Зимою, несмотря на морозы, барыня посылала меня каждый день на базар. Чтобы согреться, я заходил в трактир пить чай с баранками. Так как барыня не давала на это денег, я, издерживая на себя 20 копеек, барыне показывал не настоящие цены, а немного выше. Закупая все припасы, я увидел, как дорого стоит барыне содержание дворни. Желая выслужиться и приобрести побольше доверия, я сообщил студенту Сергееву, что дворник, уезжая за водой, свез дрова знакомой прачке. Сергеев передал это барыне, и дворника сейчас же отдали в солдаты. Я чувствовал себя не совсем хорошо и успокаивал себя тем, что, может быть, ему повезет судьба, как и сданному в солдаты лакею Ивану. Этот был очень доволен и приходил к нам похвастаться своим гвардейским мундиром. Он был тамбурмажором[602].
К детям, Сергею и Николаю, которых я научил читать, наняли гувернантку. Старшего, Александра, который готовился поступать в юнкерское училище, приходил учить строевой службе и фронту унтер-офицер.
Приезжал из Юрьевской вотчины бурмистр Василий Ефимов. Главная цель его приезда была упросить барыню купить для себя часть земли на ее имя и другую землю променять. Барыня дала на это свое согласие. Меня он угощал чаем и дал 2 рубля. Вероятно, он ублажал меня потому только, чтобы я не рассказывал барыне о том, как он берет взятки с крестьян, нарушая очередь при сдаче в солдаты. Барыне бурмистр привез оброк с крестьян: 4 пуда сухих грибов, 5 пудов коровьего масла, 3 пуда меду и собранные с девок, не вышедших замуж, холсты и по 2 фунта сушеной малины с каждой.
Девушка княгини Шаховской рассказывала, что она была в Париже и что там нет ни крепостных, ни дворовых. Все грамотные и каждый учится чему хочет. Хорошо, думал я, там. У нас же учат тому, чему захочет учить барин.
21 февраля (1852) зашел в трактир и узнал, что скончался Николай Васильевич Гоголь. На Никитинском бульваре, в доме графа Толстого[603], где жил Гоголь, весь двор был полон карет. Был губернатор Закревский[604] и много генералов и господ. 23 февраля Гоголя отпевали в университетской церкви. Было очень много народу. Гроб несли студенты до Даниловского монастыря, где его и похоронили. Петр Иванович Крюков говорил, что Гоголь был настолько беден, что даже фрака порядочного не имел.

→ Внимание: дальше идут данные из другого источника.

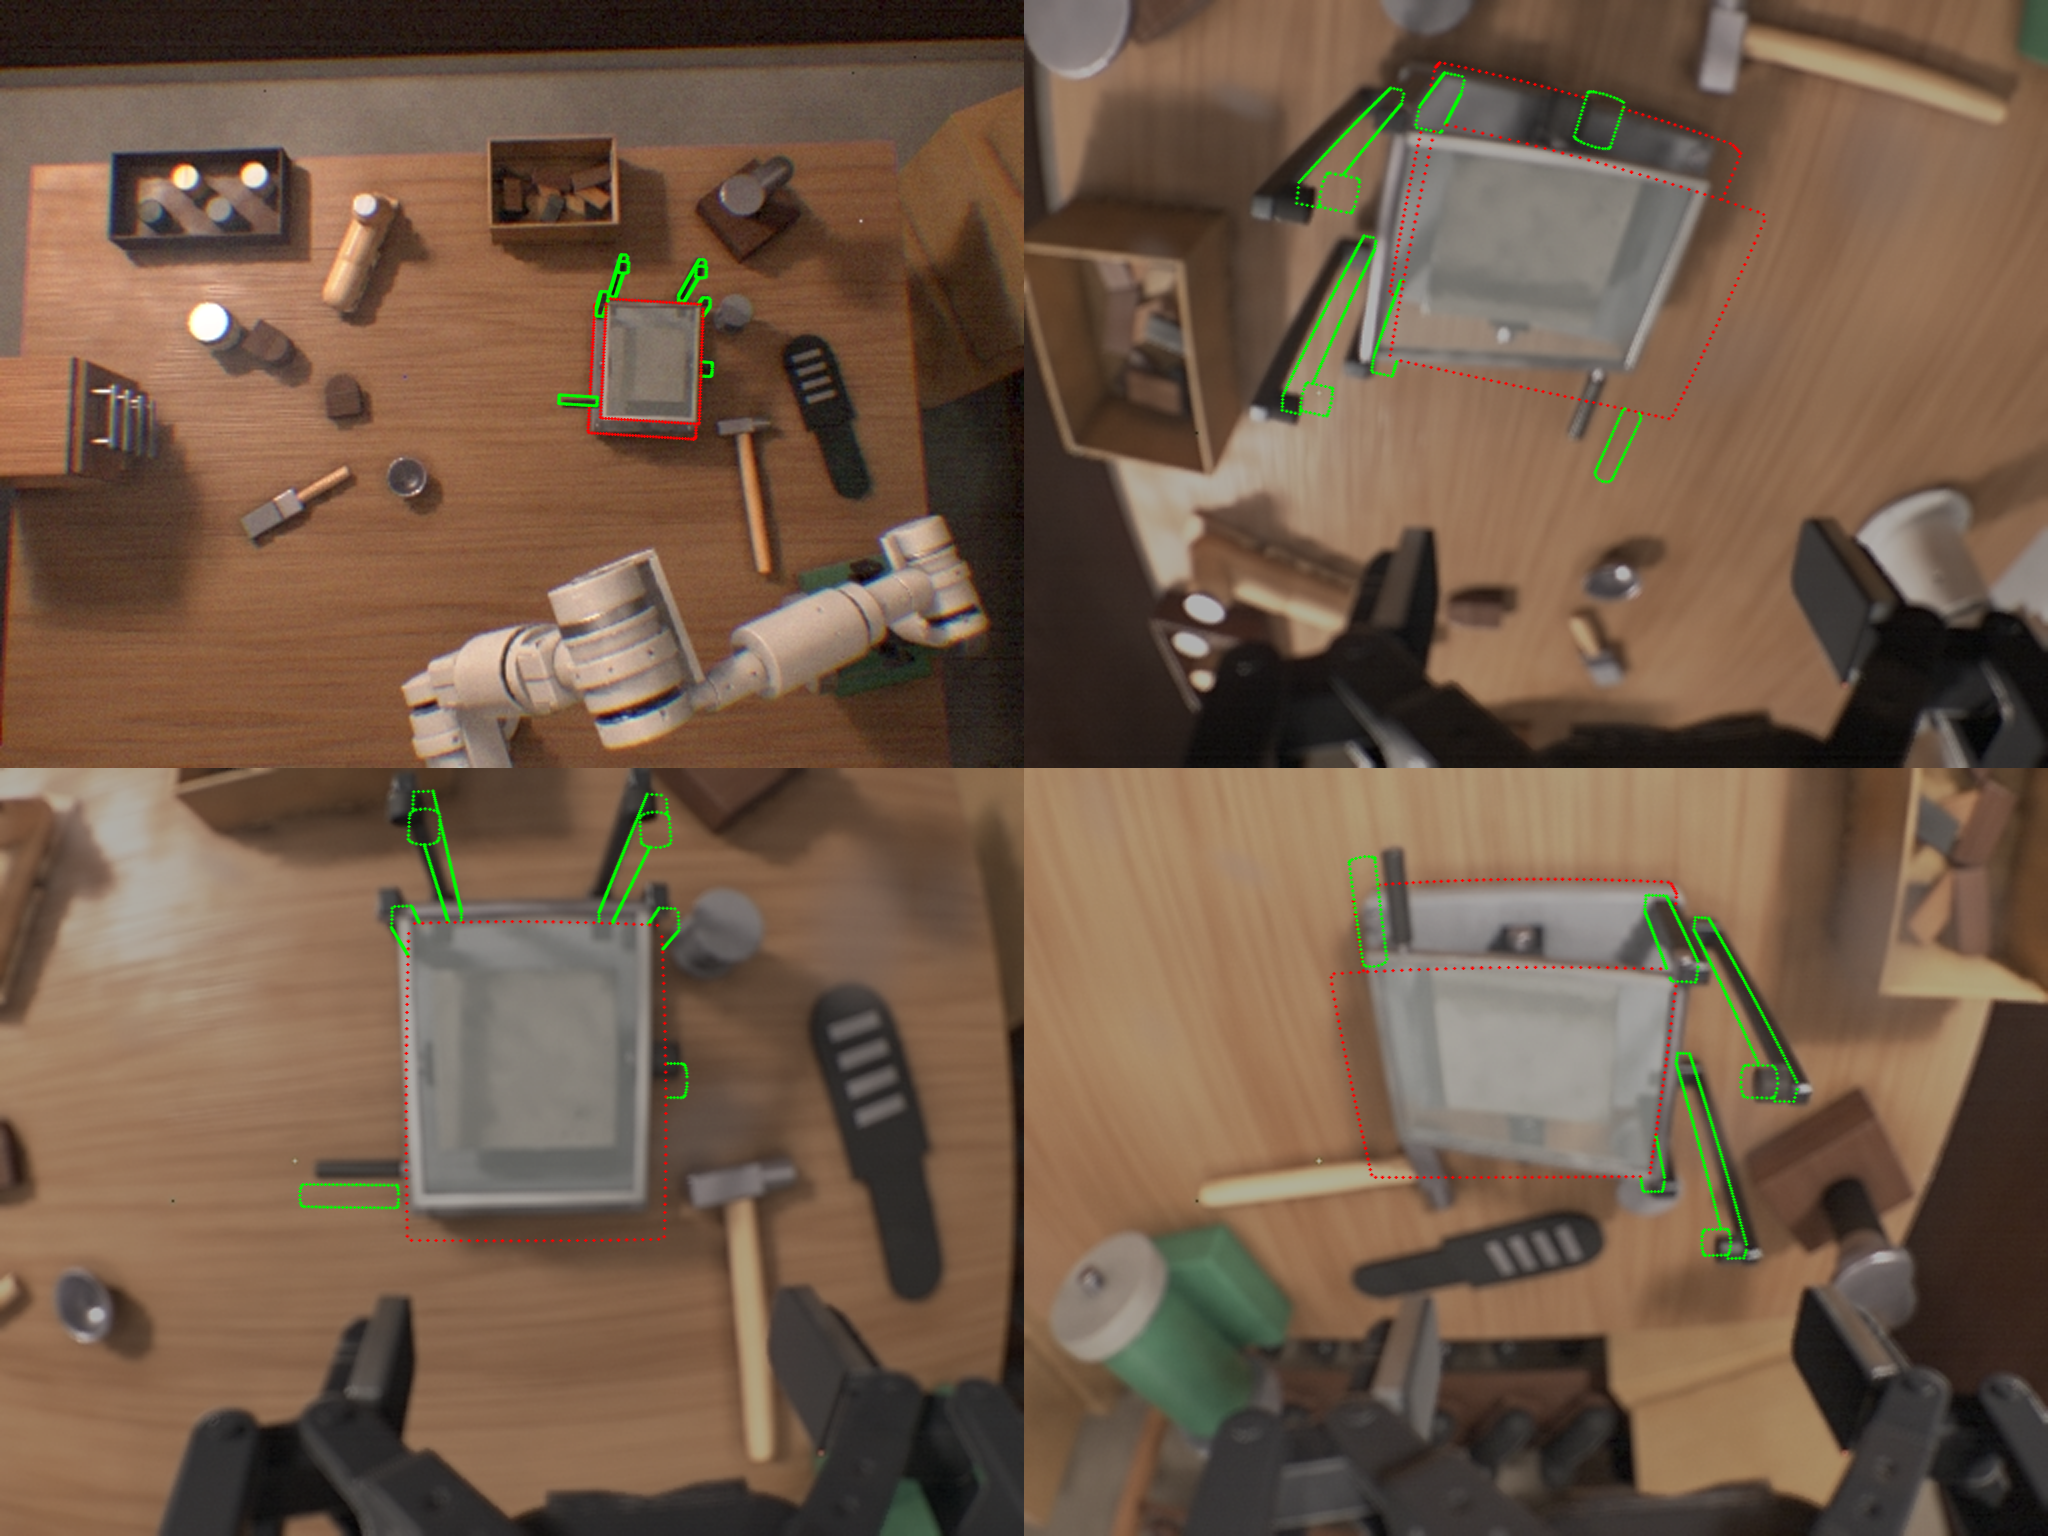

Я видел Гоголя несколько раз, когда он приходил к Хомякову[605]. Я хорошо помню его острый нос и сгорбленную фигуру с опущенной вниз головой. Вечером стал читать «Мертвые души». «Вечера на хуторе» интереснее.
29 марта по случаю праздника Пасхи барыня подарила мне 3 рубля и материю на жилет. Дворовые стали зло на меня смотреть. Я вспомнил рассказ Марлинского о том, как черт с целью перессорить деревенских баб бросил им лент[606]. Сейчас же я запрятал материю подальше.
В мае прочитал в газетах, что в Баден-Бадене скончался Жуковский[607]. Прочитал письмо Жуковского из Баден-Бадена к великой княгине Марии Николаевне[608]. Какое знание, сколько глубоких дум, сколько искренности и мягких чувств. А как хорошо описаны горы, воздух и небо. Какой громадный ум и какая великая душа!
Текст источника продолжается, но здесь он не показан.